Osten and the panel’s other co-chair, Rep. Toni Walker, D-New Haven, wrote to Lamont last month asking him to reconsider Medicaid rates for nursing homes. And Osten said Friday that legislators remain concerned this policy could interfere with services for some of Connecticut’s most vulnerable citizens.

“That is our job, to see how these policies are playing out,” she said. “I appreciate that the Executive Branch would like to stay within parameters.”

But Osten added that her fellow Democrats in the House and Senate majorities “understand we still have to have a sense of frugality. Nobody is looking to overhaul the whole budget.”

If rate cuts were reversed, for example, for nine nursing homes, this would increase spending by $5.3 million over two years or about $2.65 million per year. That represents 1/73rd of 1% of the General Fund.

Osten also noted state government’s overall fiscal position has steadily improved over the past two years.
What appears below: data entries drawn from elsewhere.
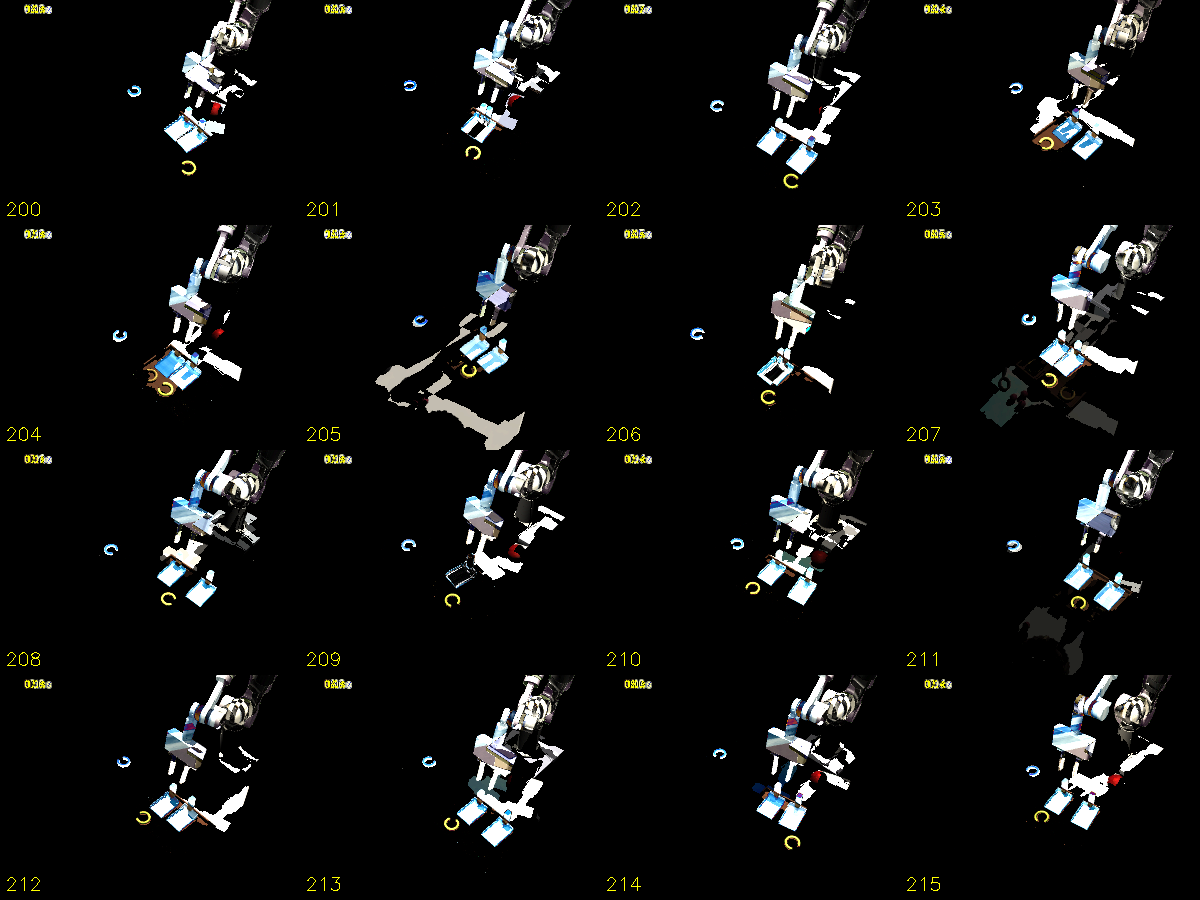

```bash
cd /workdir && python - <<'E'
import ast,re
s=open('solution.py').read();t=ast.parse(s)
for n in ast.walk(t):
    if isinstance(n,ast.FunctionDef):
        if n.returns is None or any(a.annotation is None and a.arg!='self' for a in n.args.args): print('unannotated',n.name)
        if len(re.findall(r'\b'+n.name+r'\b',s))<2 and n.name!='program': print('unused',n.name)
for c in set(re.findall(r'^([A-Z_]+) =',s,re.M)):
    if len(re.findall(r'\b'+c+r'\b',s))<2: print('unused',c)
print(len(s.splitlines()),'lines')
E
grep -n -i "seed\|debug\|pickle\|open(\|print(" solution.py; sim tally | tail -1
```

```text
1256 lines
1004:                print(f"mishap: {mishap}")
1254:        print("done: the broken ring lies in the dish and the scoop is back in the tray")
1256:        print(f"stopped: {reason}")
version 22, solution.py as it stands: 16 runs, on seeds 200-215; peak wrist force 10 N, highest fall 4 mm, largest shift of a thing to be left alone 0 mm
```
Connecticut is expected to have a record-setting $2.45 billion in its emergency reserve, otherwise known as the rainy day fund, at the end of this month when Comptroller Kevin P. Lembo completes his audit of the recently completed 2018-19 fiscal year.

Republicans in the House and Senate not only want to reverse the nursing homes cuts, but also favor a second move that would de-stabilize the budget somewhat more. The GOP favors repealing a sales tax surcharge that is expected to raise $48 million this fiscal year and $66 million in 2020-21.

And Republicans have not offered any complementary proposal to increase other revenues or reduce spending by a balancing amount.